Toutes nos acquisitions réalisées ces dernières années s'inscrivent dans la même démarche : nous positionner sur des activités numériques porteuses ou des diversifications qui complètent nos métiers existants. Le groupe CCM Benchmark, qui a été acquis il y a quatre ans, a été bien intégré. Il avoisine désormais 55 millions d'euros de chiffre d'affaires annuel (contre 36 millions lors de son acquisition fin 2015. Des opérations de croissance externe ont eu lieu depuis, ndlr), dont 50 % via le média - notamment les contenus serviciels - et 50 % via le hors média, avec un modèle qui repose sur la publicité, la performance et les bases de données. A cet effet, nous avons récemment renforcé CCM avec le rachat en octobre de Be Move, une structure de 70 personnes spécialisée dans le marketing à la performance, qui réalise 10 millions d'euros de revenus annuels revenus en étant profitable.
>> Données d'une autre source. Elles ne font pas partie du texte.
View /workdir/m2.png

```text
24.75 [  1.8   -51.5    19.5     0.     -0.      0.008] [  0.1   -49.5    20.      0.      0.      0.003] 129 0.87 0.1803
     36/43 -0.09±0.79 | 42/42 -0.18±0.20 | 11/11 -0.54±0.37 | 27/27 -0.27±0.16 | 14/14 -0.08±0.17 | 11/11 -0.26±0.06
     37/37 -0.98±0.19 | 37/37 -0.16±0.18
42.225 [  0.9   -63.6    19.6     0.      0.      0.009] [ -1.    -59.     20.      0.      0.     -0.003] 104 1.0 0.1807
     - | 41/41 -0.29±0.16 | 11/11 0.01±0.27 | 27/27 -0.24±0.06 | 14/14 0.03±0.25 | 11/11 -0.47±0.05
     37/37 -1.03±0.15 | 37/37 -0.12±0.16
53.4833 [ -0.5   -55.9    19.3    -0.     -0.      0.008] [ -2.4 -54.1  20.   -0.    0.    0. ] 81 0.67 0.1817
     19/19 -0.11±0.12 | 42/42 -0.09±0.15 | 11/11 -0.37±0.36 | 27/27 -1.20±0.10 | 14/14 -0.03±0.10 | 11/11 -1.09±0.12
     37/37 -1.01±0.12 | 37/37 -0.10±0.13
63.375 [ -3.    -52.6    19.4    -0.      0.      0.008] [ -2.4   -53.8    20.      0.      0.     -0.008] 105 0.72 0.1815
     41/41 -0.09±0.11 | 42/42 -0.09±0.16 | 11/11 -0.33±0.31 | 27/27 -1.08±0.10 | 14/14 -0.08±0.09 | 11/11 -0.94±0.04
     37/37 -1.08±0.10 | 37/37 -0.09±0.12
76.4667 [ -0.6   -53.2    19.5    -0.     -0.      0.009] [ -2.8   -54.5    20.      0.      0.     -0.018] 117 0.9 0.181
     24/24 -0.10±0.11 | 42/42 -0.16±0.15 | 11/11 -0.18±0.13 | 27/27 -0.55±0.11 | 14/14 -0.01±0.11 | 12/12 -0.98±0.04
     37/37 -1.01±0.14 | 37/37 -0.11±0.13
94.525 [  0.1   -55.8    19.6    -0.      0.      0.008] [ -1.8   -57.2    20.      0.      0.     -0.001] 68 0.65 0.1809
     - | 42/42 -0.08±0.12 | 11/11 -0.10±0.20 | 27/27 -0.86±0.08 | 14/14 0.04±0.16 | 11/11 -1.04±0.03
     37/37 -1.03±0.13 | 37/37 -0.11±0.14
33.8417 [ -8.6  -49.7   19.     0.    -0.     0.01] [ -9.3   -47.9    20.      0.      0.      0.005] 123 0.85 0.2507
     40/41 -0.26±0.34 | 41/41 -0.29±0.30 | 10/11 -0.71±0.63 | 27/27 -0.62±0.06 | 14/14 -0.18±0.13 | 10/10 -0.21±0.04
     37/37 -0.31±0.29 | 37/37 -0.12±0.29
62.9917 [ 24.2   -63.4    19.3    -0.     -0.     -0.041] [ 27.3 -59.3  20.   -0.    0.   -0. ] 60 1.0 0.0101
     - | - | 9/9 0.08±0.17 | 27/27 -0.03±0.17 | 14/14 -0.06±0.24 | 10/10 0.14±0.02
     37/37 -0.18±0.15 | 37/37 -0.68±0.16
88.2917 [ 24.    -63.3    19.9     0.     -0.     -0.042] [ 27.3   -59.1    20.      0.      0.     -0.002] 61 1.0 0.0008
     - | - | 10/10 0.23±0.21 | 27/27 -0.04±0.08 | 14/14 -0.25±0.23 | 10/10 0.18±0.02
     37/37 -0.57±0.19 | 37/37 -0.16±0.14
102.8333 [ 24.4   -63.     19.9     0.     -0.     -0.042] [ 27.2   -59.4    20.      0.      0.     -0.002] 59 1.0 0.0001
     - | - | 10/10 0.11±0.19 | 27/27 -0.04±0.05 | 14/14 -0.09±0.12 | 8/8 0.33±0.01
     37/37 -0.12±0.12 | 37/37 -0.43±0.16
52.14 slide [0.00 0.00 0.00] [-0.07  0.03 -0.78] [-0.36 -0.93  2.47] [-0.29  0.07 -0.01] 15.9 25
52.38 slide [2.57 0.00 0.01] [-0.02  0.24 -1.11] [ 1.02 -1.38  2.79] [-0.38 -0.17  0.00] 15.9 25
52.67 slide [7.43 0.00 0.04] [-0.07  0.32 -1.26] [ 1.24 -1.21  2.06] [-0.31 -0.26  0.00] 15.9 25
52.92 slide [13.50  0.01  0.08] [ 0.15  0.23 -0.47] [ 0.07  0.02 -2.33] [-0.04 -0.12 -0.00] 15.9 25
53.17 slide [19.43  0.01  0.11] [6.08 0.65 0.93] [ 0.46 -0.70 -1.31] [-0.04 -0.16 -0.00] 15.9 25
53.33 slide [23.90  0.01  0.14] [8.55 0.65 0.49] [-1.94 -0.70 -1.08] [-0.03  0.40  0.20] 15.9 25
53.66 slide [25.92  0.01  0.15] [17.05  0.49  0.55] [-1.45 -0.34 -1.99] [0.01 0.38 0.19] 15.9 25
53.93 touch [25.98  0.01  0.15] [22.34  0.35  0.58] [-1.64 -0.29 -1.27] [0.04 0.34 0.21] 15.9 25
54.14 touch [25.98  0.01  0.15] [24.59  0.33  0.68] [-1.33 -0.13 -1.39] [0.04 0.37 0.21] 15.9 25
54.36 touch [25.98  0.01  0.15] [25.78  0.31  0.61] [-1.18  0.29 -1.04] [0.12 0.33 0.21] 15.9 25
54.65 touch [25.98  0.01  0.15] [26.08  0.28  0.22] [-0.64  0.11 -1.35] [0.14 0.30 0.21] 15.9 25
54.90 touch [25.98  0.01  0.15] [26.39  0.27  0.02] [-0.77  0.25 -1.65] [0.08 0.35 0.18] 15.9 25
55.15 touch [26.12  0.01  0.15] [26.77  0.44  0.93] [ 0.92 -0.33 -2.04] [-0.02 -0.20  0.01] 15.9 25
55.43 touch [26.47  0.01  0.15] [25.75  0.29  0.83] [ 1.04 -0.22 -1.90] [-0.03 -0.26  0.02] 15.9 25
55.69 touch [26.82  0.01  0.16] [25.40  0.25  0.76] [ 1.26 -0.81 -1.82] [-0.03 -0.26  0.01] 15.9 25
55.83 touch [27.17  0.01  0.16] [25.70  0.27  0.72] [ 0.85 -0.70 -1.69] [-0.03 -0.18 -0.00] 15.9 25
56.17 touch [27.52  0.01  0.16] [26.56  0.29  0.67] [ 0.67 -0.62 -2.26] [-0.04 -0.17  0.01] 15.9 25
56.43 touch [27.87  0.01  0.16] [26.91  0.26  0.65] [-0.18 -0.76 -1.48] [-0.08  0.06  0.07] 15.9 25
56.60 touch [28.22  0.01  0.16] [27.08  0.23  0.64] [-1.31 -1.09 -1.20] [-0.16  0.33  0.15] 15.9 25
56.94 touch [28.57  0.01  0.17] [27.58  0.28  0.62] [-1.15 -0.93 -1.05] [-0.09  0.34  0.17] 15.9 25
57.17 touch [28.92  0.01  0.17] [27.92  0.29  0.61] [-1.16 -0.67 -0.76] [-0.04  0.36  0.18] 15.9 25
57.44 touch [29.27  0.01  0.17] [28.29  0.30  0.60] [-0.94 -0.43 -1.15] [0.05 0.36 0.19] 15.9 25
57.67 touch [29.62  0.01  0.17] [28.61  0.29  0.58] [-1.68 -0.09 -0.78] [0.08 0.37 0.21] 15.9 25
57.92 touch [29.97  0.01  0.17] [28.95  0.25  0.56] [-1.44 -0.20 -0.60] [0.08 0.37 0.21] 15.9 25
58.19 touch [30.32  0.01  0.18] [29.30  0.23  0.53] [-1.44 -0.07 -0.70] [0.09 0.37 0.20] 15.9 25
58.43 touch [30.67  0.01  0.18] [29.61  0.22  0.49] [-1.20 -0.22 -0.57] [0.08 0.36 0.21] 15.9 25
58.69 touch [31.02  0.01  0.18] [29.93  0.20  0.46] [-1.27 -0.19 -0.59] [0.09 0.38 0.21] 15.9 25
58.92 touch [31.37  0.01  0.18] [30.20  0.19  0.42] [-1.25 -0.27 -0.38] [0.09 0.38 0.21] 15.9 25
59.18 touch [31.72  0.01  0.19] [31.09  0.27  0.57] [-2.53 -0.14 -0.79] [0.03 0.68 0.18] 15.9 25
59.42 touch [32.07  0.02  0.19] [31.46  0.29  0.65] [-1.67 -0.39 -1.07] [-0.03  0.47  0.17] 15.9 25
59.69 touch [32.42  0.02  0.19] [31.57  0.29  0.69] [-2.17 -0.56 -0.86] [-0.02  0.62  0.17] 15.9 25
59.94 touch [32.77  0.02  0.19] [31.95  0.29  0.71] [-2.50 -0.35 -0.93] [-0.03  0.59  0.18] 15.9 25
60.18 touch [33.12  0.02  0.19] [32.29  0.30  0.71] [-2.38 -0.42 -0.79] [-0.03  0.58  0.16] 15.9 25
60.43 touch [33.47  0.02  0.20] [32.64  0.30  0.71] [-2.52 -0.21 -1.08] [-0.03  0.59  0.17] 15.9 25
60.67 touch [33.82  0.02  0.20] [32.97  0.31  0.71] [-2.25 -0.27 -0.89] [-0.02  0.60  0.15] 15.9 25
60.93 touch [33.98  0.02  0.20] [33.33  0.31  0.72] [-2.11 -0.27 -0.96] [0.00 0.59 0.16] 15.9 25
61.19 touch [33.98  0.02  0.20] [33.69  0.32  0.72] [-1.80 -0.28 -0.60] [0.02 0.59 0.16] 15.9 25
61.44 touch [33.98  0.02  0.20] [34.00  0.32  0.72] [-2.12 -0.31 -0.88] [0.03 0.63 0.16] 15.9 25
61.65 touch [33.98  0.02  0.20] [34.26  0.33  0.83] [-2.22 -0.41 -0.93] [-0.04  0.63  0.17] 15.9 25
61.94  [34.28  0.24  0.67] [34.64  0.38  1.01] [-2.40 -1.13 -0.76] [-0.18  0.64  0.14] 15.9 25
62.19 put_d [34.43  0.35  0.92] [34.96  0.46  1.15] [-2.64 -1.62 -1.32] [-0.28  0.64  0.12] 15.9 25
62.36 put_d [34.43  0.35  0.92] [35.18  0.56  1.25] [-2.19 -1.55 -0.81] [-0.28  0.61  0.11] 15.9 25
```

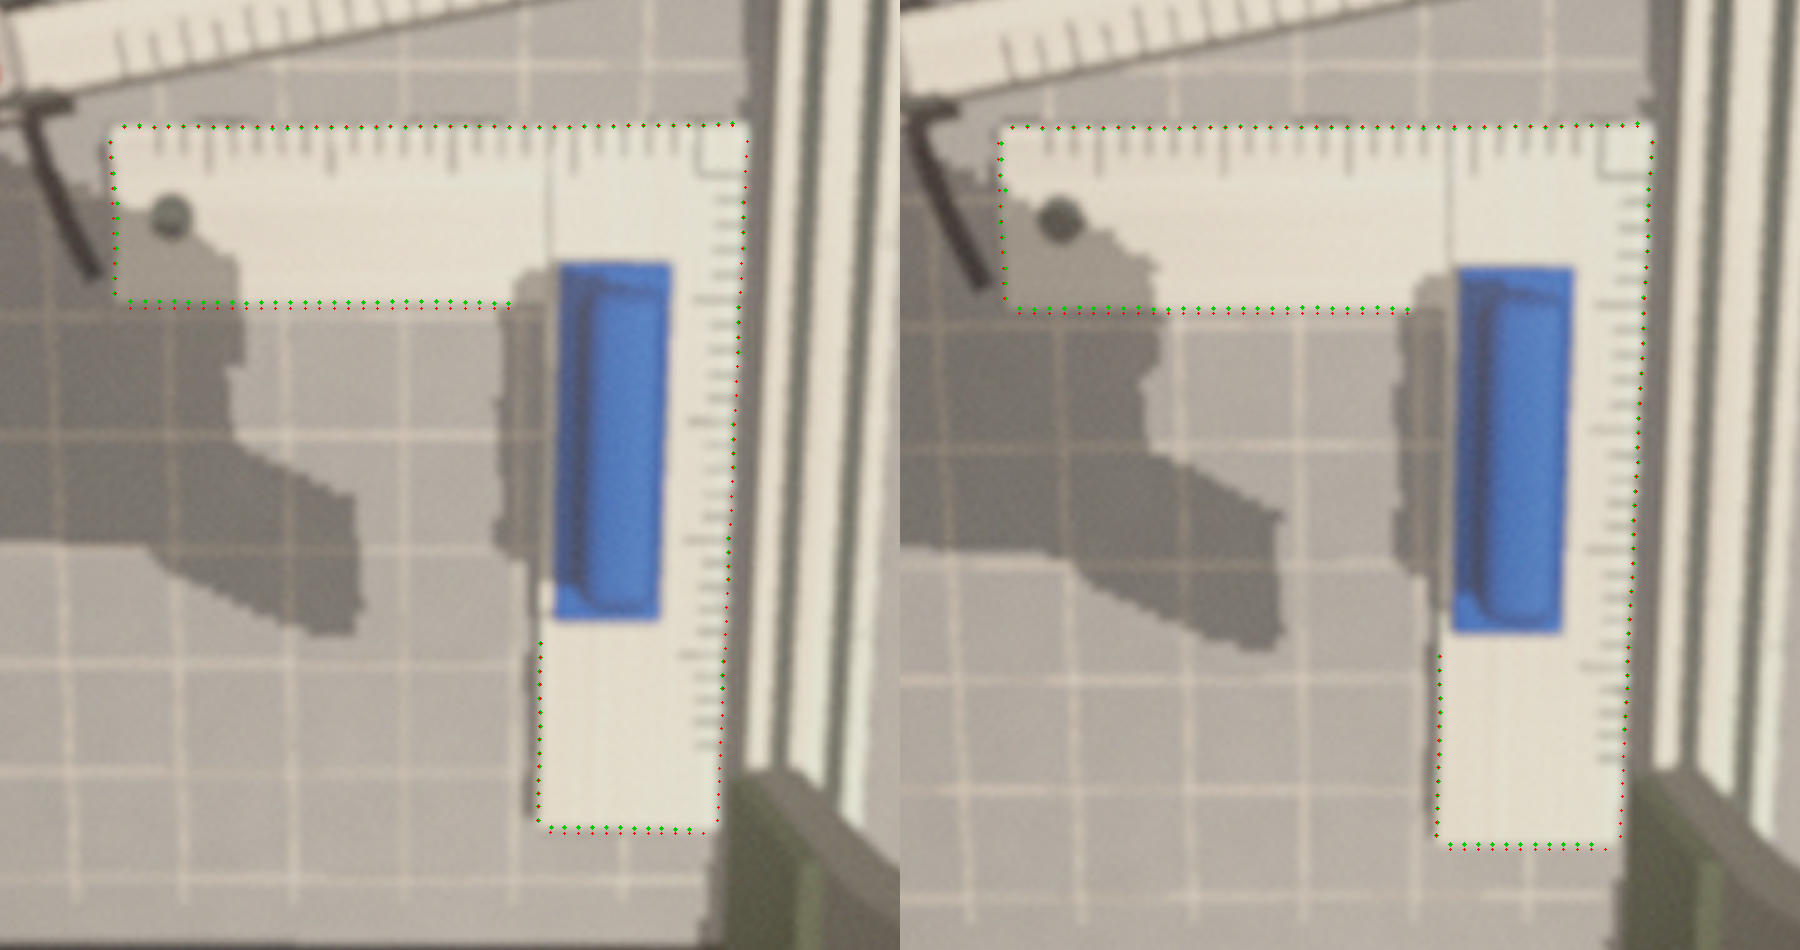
Au sein de notre pôle de petites annonces Figaro Classifieds (70 millions d’euros de chiffre d’affaires annuels et 400 collaborateurs, ndlr) dirigé par Thibaut Gemignani, nous avons annoncé il y a quelques jours, une prise de participation majoritaire dans la société Golden Bees, dont la plateforme automatise la diffusion d’offres d’emploi et de campagnes de recrutement sous forme de publicités ciblées sur le web, les réseaux sociaux, les moteurs de recherche et agrégateurs (40 collaborateurs, 10 millions d'euros de revenu, équilibre revendiqué, ndlr). Et Viadeo (qui avait été acquis fin 2016 avec des ambitions élevées, ndlr) a été repositionné comme site d'avis sur les employeurs, avec le postulat que la réputation des entreprises devient clé pour le recrutement. Le site est passé de 4 à 7,5 millions d'avis. Enfin nous allons développer les liens entre les activités médias et Les Maisons du voyage et Marco Vasco en 2017 (ces agences de voyage ont été acquises en 2016 et 2017, ndlr).

 

"Nous avons environ 150 000 abonnés purs numériques. La progression est constante et l'an prochain, la majorité de la diffusion sera digitale"

 

 

Les offres payantes deviennent essentielles dans les modèles de presse. Quel est le nombre d'abonnés purs numériques désormais au Figaro ?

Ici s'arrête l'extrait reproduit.